By Barb Anderson
Once again the Minnesota School Health Education Conference rates an "F" in its advice to teens about sex education.
The Birds & Bees Project presenter, Amanda Danzeisen, led the session entitled "Teaching Teens about Pregnancy Options." Danzeisen stated that when speaking to teens you must tell them, "there is no right or wrong, and no good or bad choices." Students must make "the decision that is best for them."
The 187-page "Educator's Guide to Reproductive Health" was available to educators.
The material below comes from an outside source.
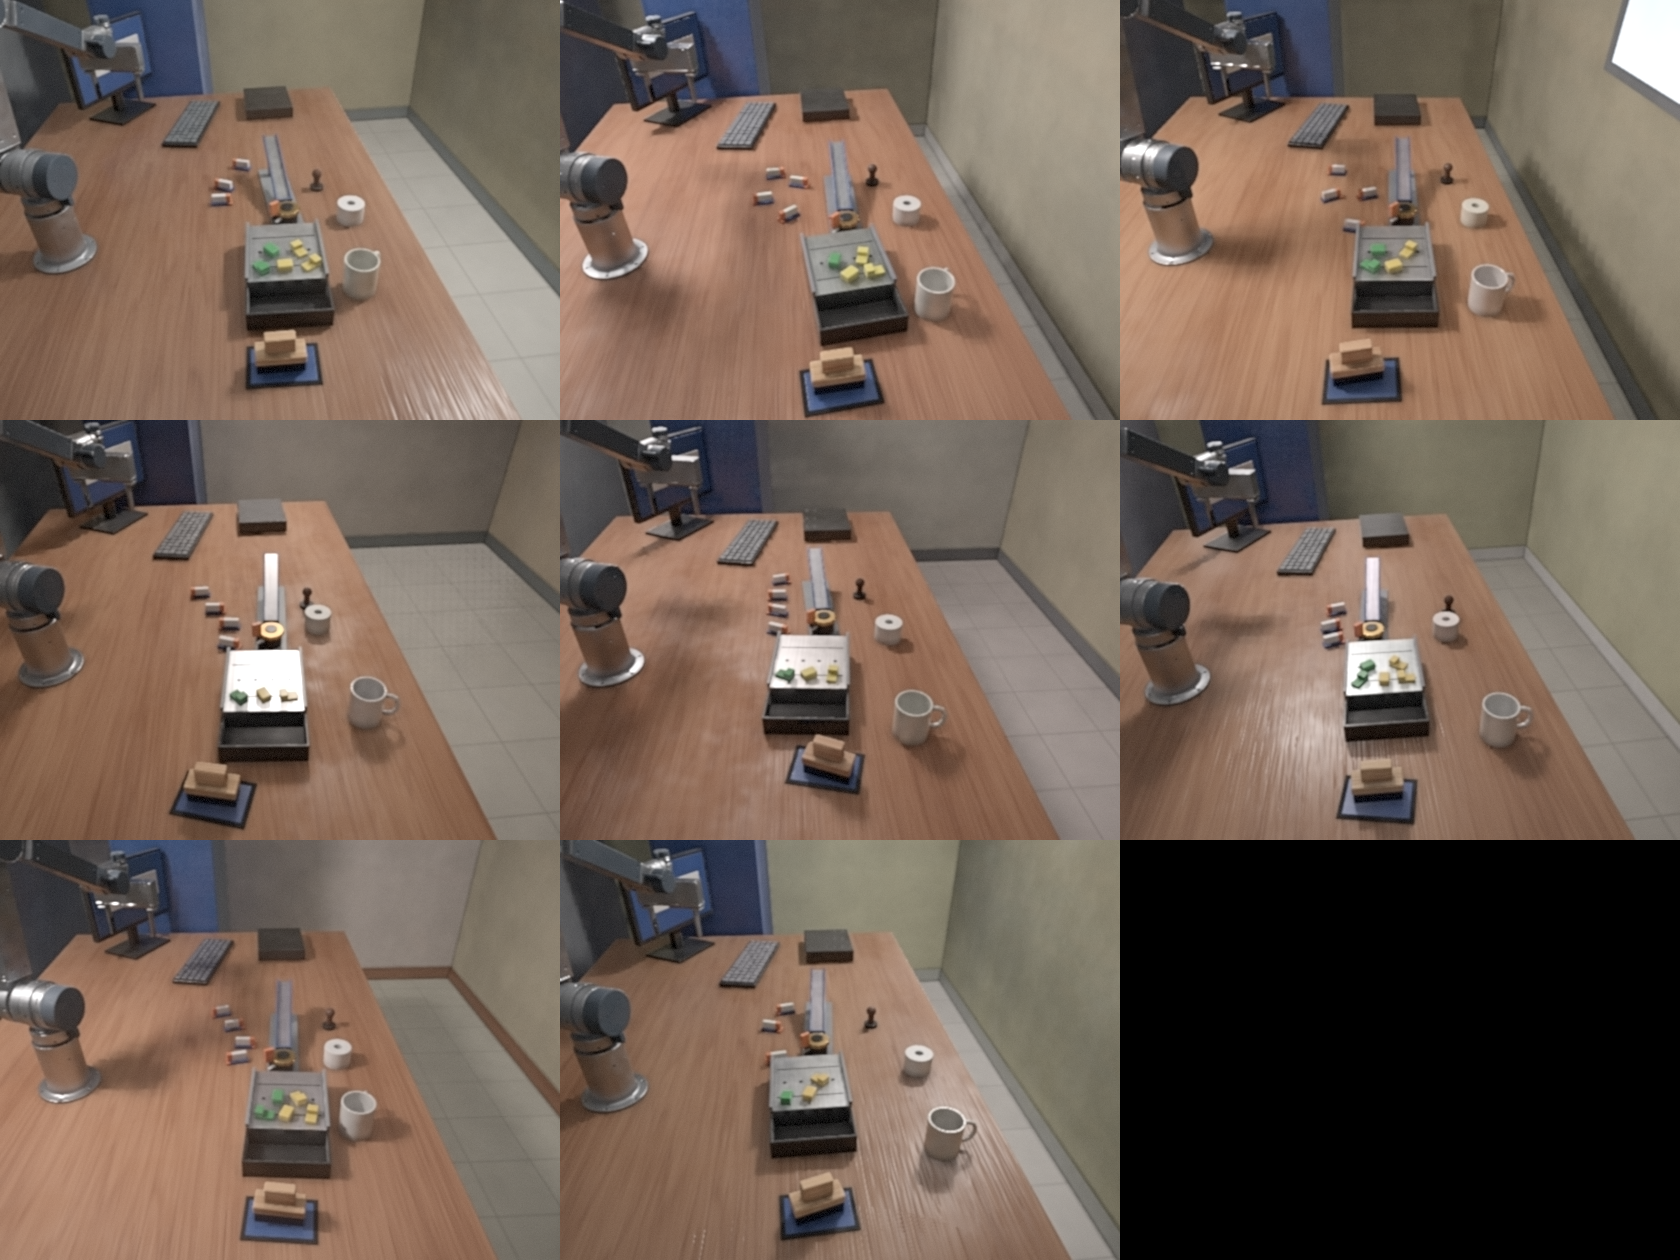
This educator;'s guide is nothing more than a how-to manual for teaching homosexual sex and a range of sexual options to teens.
The "Educator's Guide to Reproductive Health" emphasizes the importance of using "inclusive language when discussing abstinence," and says to define sex as "oral, anal, and vaginal rather that just vaginal." This "...Will help to create a respectful and inclusive classroom environment." According to the educator's guide, defining sex only as "penile-vaginal" excludes gay, lesbian, bisexual, transgender and questioning (GLBTQ) youth and will "reinforce stereotypes about gender and sexual orientation."
Moral relativism is paramount in this guidebook as all decisions for teens are to be respected about whether "to be, or not to be, sexually active." Students must figure it out on their own as they learn to "develop their own values" apart from their parents.
Lesson one instructs students to discuss what they feel is OK for them to do as they learn the importance of "defining 'abstinence' for themselves." The behaviors that are listed include: cuddling without clothes on, giving oral sex, having anal intercourse, having vaginal intercourse, rubbing bodies together with clothes on, masturbating with a partner, touching a partner's genitals etc.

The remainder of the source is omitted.